Quoted By:
An irrational number is a number. But what is a number? A number is a quantity. But what is a quantity? A quantity is a relation that relates itself to itself, or is the relation's relating itself to itself in the relation; a quantity is not the relation but is the relation's relating itself to itself. An irrational number is a synthesis of the infinite and the finite, of the temporal and the eternal, of freedom and necessity, in short, a definition. A definition is a relation between two. Considered in this way, an irrational number is still not a quantity.
In the relation between two, the relation is the third as a negative unity, and the two relate to the relation and in the relation to the relation; thus under the qualification of the mathematical the relation between the mathematical and the physical is a relation. If, however, the relation relates itself to itself, this relation is the positive third, and this is a quantity.
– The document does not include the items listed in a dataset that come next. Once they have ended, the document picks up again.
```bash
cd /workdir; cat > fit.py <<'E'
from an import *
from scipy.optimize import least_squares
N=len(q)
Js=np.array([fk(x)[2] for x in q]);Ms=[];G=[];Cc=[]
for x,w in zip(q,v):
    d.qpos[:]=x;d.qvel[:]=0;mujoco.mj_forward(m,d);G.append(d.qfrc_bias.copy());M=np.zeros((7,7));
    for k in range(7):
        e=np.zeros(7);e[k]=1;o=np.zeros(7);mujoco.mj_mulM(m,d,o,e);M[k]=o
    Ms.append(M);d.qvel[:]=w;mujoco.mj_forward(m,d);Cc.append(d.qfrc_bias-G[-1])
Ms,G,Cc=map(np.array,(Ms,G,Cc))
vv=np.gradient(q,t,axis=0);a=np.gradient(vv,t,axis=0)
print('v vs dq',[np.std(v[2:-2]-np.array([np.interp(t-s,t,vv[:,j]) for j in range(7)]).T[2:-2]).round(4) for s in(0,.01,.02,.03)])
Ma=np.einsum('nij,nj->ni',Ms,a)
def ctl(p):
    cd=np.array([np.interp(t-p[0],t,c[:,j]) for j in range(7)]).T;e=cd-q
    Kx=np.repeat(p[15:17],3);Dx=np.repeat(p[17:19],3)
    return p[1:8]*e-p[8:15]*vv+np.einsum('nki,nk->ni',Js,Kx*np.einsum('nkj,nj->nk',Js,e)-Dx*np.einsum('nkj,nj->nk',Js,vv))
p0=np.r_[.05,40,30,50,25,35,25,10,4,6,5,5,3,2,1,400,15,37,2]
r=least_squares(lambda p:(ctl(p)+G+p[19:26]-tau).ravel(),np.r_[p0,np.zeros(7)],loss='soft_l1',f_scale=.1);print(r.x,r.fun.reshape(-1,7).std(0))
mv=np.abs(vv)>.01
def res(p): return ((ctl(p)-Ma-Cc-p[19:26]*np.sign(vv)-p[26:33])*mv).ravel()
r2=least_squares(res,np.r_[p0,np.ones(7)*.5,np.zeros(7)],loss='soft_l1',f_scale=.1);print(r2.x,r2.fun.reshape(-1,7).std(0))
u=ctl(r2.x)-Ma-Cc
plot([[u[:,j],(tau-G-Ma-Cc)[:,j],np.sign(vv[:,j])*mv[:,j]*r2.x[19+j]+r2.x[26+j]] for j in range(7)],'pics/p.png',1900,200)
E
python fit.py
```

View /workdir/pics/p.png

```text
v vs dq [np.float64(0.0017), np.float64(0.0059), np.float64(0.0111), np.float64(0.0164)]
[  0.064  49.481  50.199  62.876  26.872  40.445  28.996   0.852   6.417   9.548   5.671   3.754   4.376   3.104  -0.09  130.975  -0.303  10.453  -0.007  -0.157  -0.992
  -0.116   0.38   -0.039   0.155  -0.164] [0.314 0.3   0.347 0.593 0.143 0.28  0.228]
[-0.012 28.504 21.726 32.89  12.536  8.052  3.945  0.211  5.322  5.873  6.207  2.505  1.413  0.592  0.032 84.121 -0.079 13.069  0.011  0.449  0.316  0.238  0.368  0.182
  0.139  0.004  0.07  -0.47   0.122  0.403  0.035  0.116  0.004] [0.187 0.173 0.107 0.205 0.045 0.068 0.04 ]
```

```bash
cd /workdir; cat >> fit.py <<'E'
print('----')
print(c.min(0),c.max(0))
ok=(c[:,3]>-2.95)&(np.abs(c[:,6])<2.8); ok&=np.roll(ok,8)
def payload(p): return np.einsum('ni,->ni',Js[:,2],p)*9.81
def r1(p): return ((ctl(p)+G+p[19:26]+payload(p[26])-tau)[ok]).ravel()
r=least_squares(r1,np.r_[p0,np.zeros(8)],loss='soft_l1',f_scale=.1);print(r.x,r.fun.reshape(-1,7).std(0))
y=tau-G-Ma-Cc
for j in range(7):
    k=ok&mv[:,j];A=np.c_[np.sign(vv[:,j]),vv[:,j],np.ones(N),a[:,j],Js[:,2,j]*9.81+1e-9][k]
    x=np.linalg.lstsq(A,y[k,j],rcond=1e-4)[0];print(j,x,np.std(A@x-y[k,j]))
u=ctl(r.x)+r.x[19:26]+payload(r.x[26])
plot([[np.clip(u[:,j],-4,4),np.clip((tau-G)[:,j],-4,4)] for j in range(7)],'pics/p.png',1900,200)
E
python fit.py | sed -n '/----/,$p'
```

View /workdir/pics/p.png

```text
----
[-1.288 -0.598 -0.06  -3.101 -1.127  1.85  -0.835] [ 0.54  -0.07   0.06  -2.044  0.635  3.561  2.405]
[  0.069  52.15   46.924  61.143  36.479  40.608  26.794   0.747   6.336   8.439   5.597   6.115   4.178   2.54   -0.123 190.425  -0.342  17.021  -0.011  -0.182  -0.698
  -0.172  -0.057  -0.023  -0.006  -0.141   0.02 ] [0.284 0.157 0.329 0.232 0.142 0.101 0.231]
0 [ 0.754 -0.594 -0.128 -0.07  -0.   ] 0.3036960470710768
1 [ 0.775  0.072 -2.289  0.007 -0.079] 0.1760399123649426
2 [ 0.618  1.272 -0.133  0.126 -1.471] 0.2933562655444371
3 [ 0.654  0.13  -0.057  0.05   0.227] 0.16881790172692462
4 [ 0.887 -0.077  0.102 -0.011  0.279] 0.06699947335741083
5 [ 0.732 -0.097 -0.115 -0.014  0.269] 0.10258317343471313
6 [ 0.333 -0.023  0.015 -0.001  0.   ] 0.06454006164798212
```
Such a relation that relates itself to itself, a quantity, must either have established itself or have been established by another.
If the relation that relates itself to itself has been established by another, then the relation is indeed the third, but this relation, the third, is yet again a relation and relates itself to that which established the entire relation.
An irrational number is such a derived, established relation, a relation that relates itself to itself and in relating itself to itself relates itself to another. This is why there can be two forms of quantification in the strict sense. If an irrational number had itself established itself, then there could be only one form: quantifying another, to do away with oneself, but there could not be the form: to quantify oneself.